Tall Fescue-Epichloë Coenophiala Associations Affect Belowground Fungi and Host, Symbiont Response to Climate Change.

Plants interact with myriad microorganisms, which influence ecosystem processes and can regulate ecosystem response to global change. One important symbiosis occurs between the grass, tall fescue (Schedonorus arundinaceus), and the asexual fungal endophyte Epichloë coenophiala. Because the common toxic endophyte (CTE) strain harms grazing livestock, non-livestock toxic endophyte (NTE) strains are increasingly deployed in pastures. Little is known about how these symbioses impact other plant-microbe-soil interactions in grasslands or how these relationships will respond to climate change.

Utilizing a climate change study, where grassland plots were subjected to factorial combinations of increased heat (+3°C, year-round) and precipitation (+30% of long-term annual mean precipitation), we planted cloned pairs of two tall fescue genotypes and subjected them to two years of climate manipulation. Within a clone pair, one individual was endophyte-infected (either CTE+ or NTE+) and the other was endophyte-free (CTE- or NTE-). We investigated how belowground fungal symbioses were altered by tall fescue-E. coenophiala genetics and climate change treatments by measuring root arbuscular mycorrhizal fungi (AMF) and fungal dark septate endophyte (DSE) colonization and estimated length of extraradical AMF hyphae (ERH) in soils via microscopy. We hypothesized that 1) unique combinations of host and endophyte genotypes differentially affect belowground fungal colonization, and 2) these associations would be impacted by warming and added precipitation.

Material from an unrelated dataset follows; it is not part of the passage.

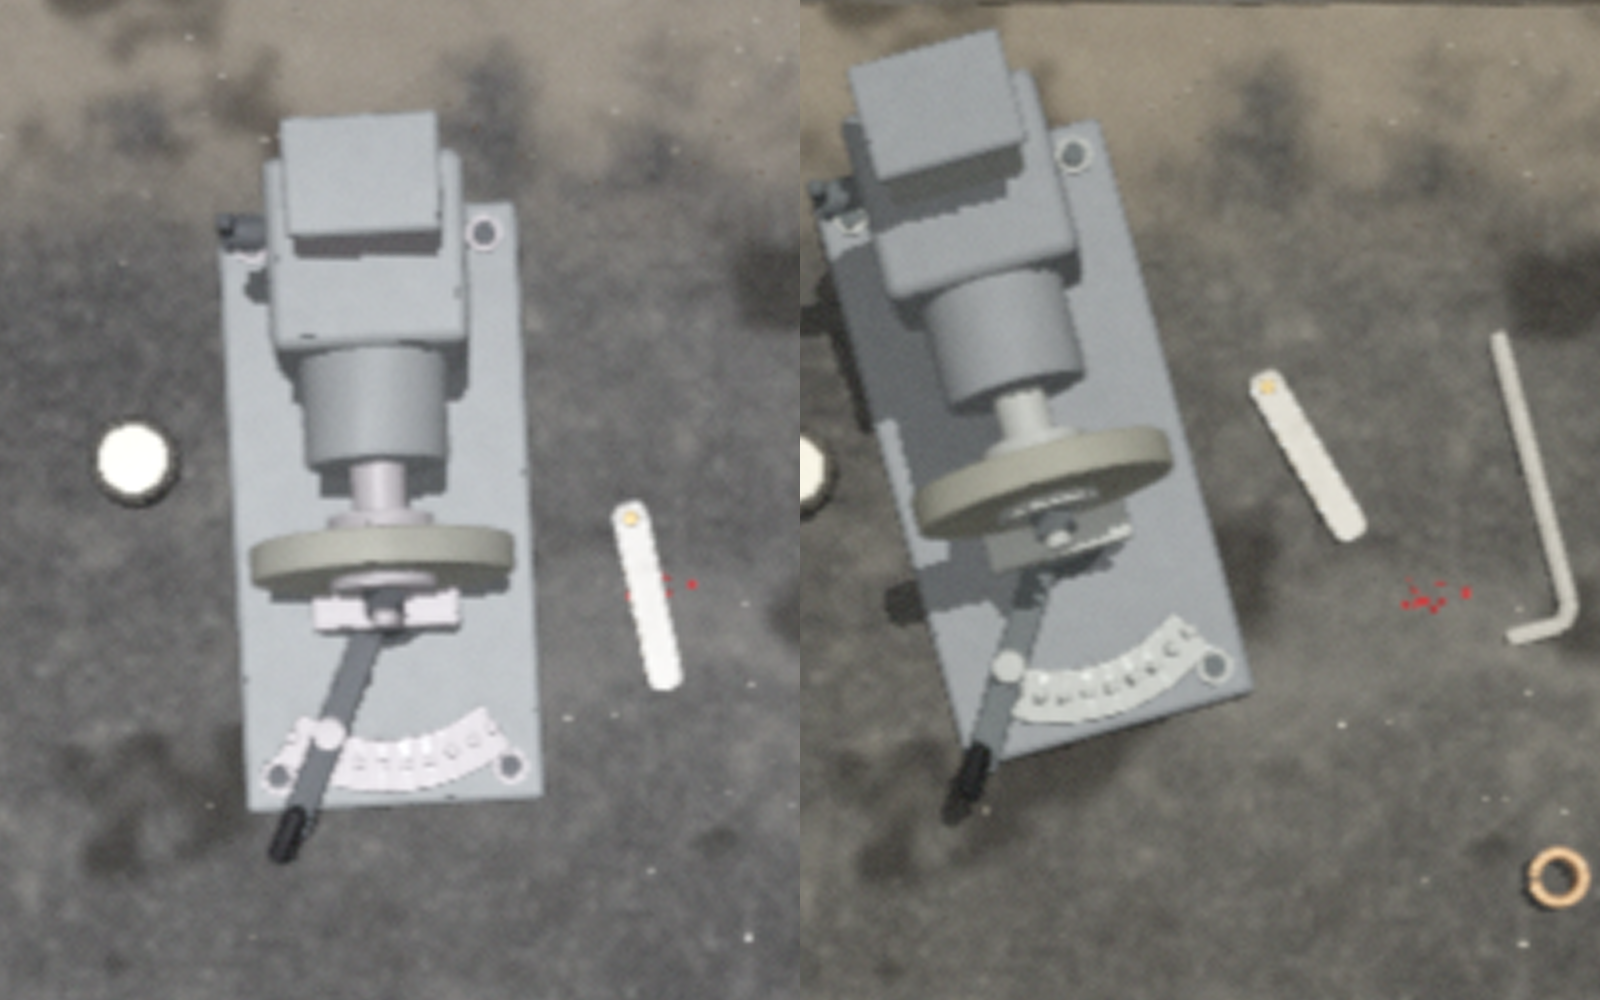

AMF arbuscules and vesicles and ERH were significantly affected by tall fescue genotype, endophyte status, and climate change treatments. Root DSE were reduced by endophyte presence but stimulated by warming. Genetically distinct E. coenophiala-tall fescue associations may have divergent long-term impacts on other host-symbiont interactions and belowground communities under future climate change conditions.